Wednesday, July 27, 2016

Starbound - 20/20 hours

Once more, I found myself blowing past my deadline and playing a survival game for around an hour after I should ostensibly have finished. I couldn't help it, I was getting into a real groove. I'd finally gotten a full set of Durasteel armor and I looked absolutely adorable, like a little pixel-art space marine, and combined with my new shotgun and powerful elemental broadsword, I was able to beat the second of the game's bosses (a military penguin piloting a UFO, for some reason). I got fuel for my FTL drive and an entire galaxy of planets to explore (including toxic junkyard planets and weird mutant planets where the trees have eyes).

And now I have to stop.

Oh, I suppose I don't have to (and strictly speaking, I probably won't, at least not until I decide what I'm playing next), but this is another one of those games whose bigness makes it difficult to play half way. How long, exactly, until I feel satisfied? Until I can say, with absolute certainty, that I'm done? I couldn't even begin to speculate.

When I started Starbound, I was worried it wouldn't stack up to Terraria. The latter game had a lot more charm and creativity than I remembered, but it turns out that so did the former. If I were to try and characterize the main difference between the games it would be that Starbound feels like you're on a journey outwards and Terraria feels like you're on a journey inwards.

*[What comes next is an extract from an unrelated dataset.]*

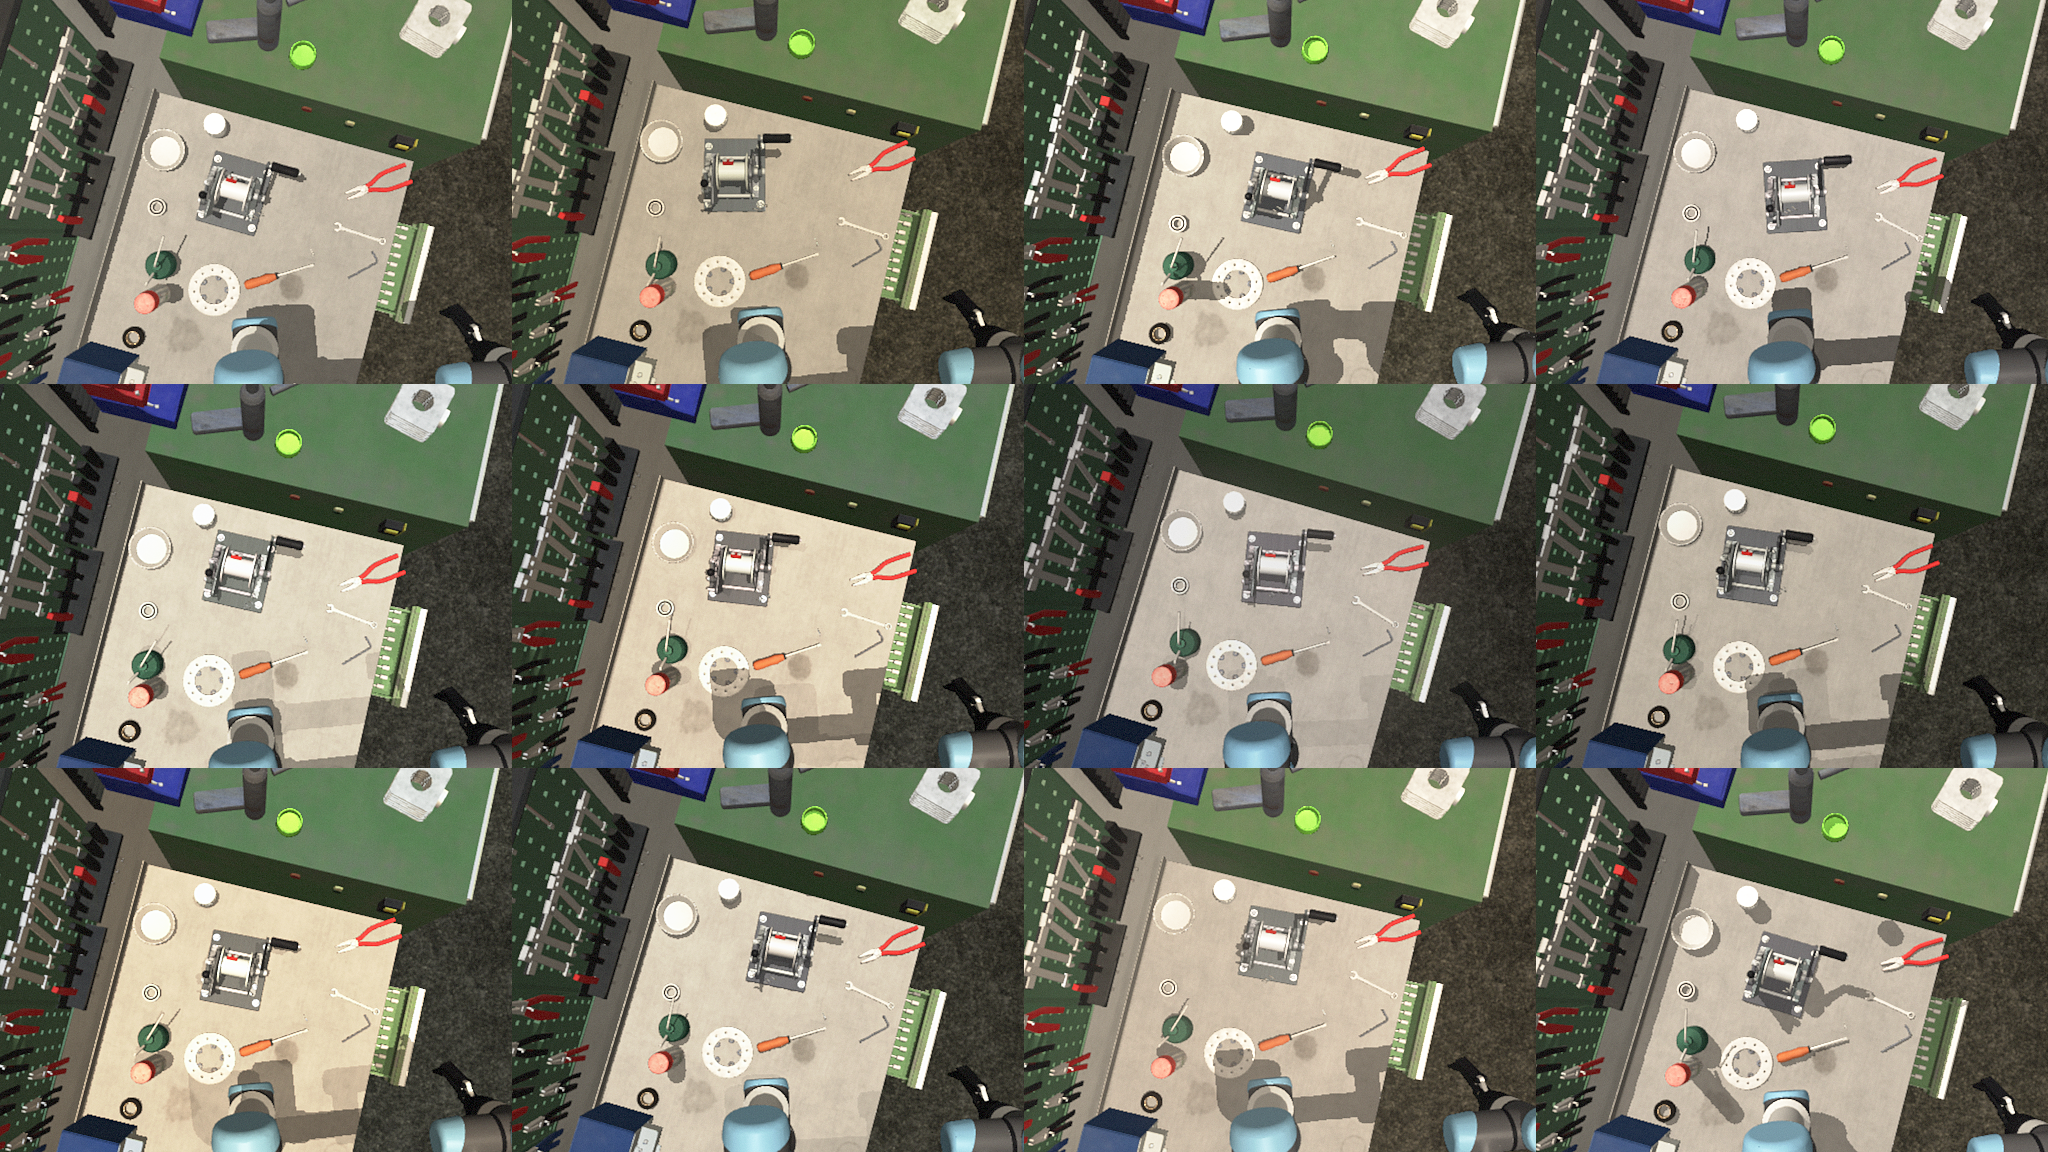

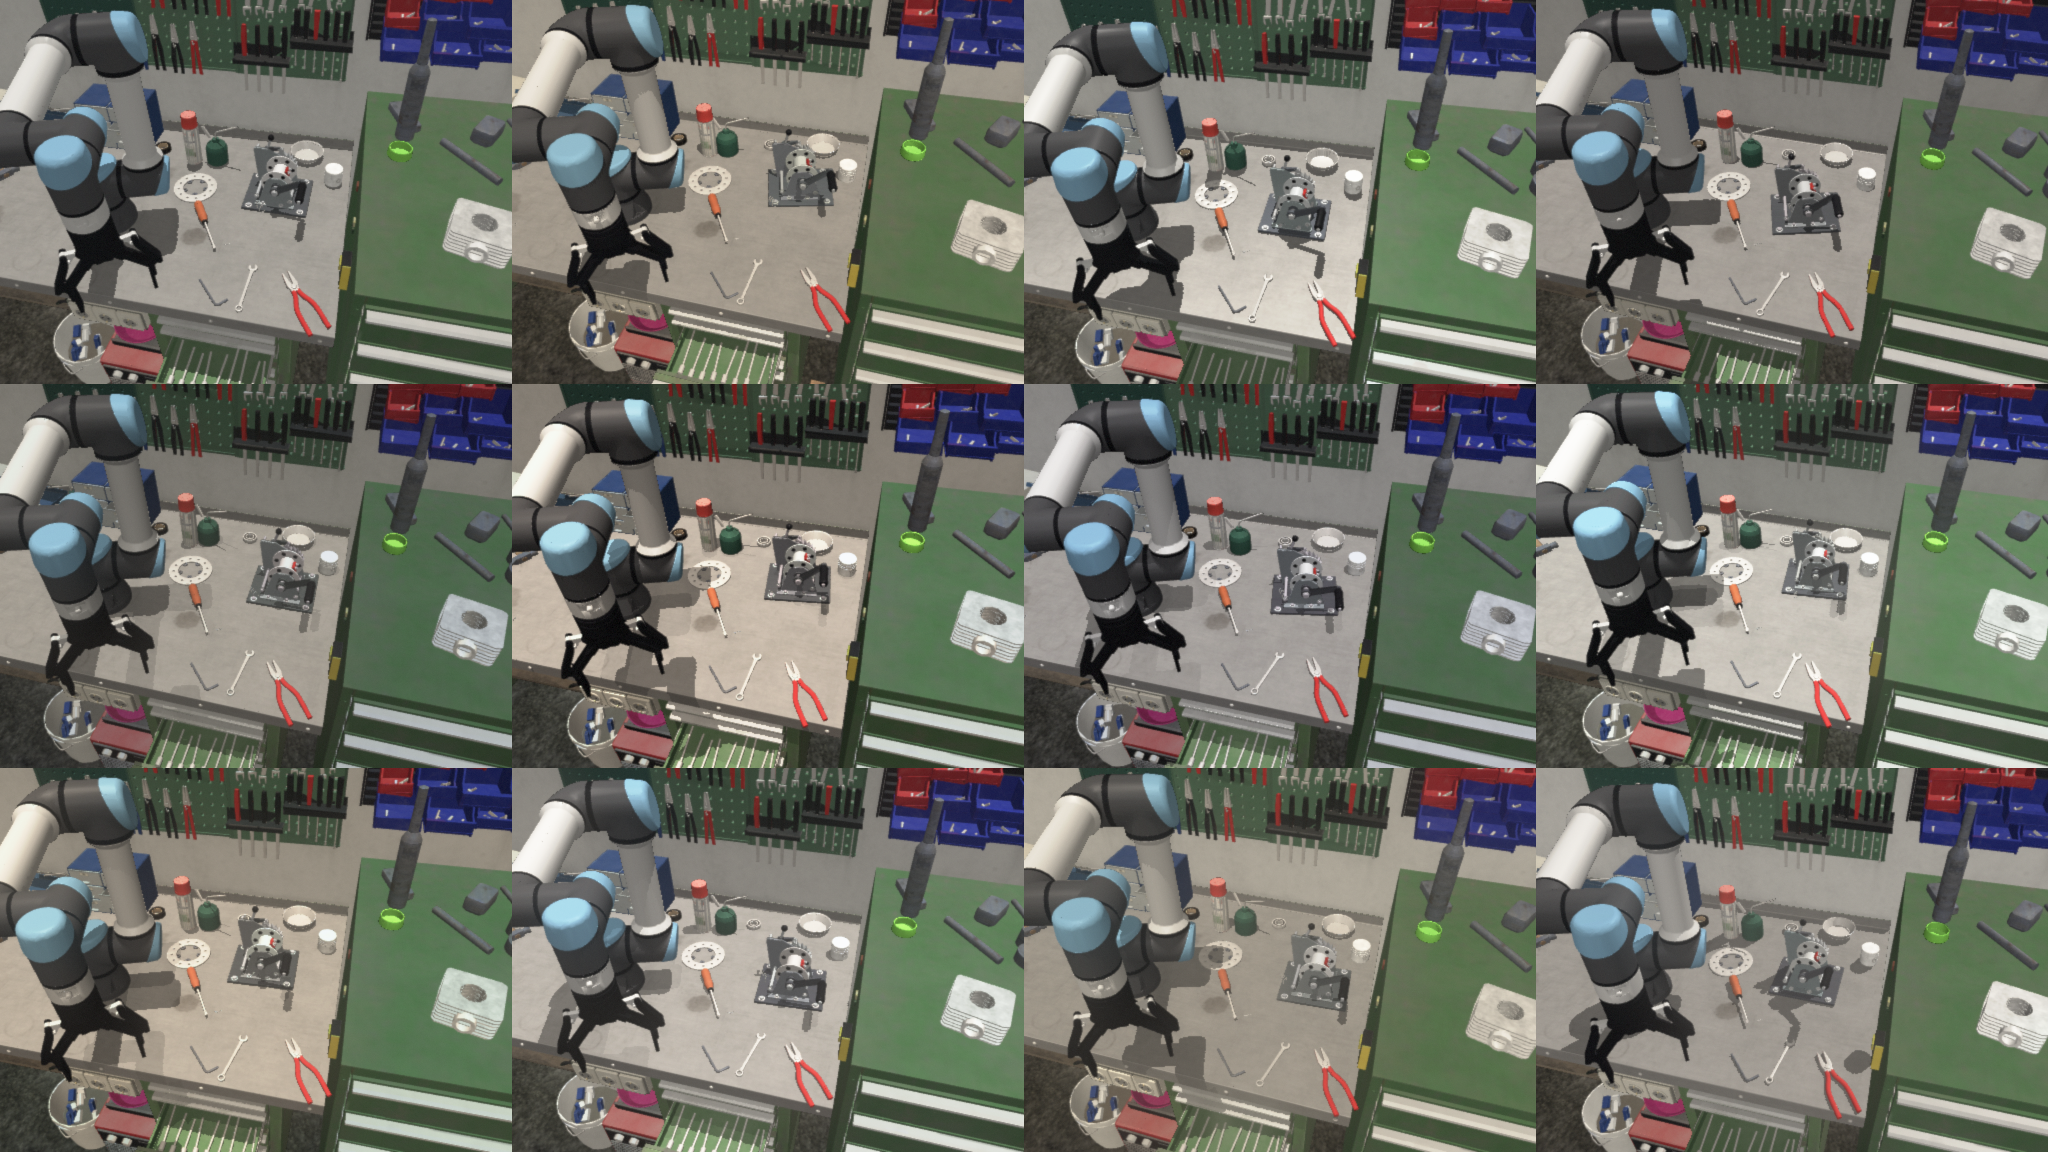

In Terraria, you've got this big, complex world and you need to explore its every nook and cranny. There are mysteries to uncover and bosses to beat and a whole heap of exotic treasures to accumulate, but though the world is procedurally generated, these discoveries are always going to be the same discoveries. There's one underground jungle and one dungeon and one Eye of Cthulu, and so on. This doesn't necessarily mean that Terraria is boring, though. Instead, this single world has a lot of character. Each time you start a new map, it's like you're trying to solve a puzzle.

Starbound, by contrast, has dozens or hundreds of different worlds and while they're not all super-distinct, they do each have individual differences. I went down to the desert planet in my starting star system and I found a prison filled with humans and behind that an expansive plain of skulls and bones. Another desert planet isn't likely to have either. That means that each map you unlock is a chance for new discoveries. And if there's not quite as much to do on a typical Starbound planets as there is in a Terraria world, then it doesn't really matter because all you have to do is fire up your spaceship and move on to another.

I think it was misguided of me to try and pit these games against each other. Each has its own brand of survival-crafting-platforming awesomeness and the world is richer for having them both.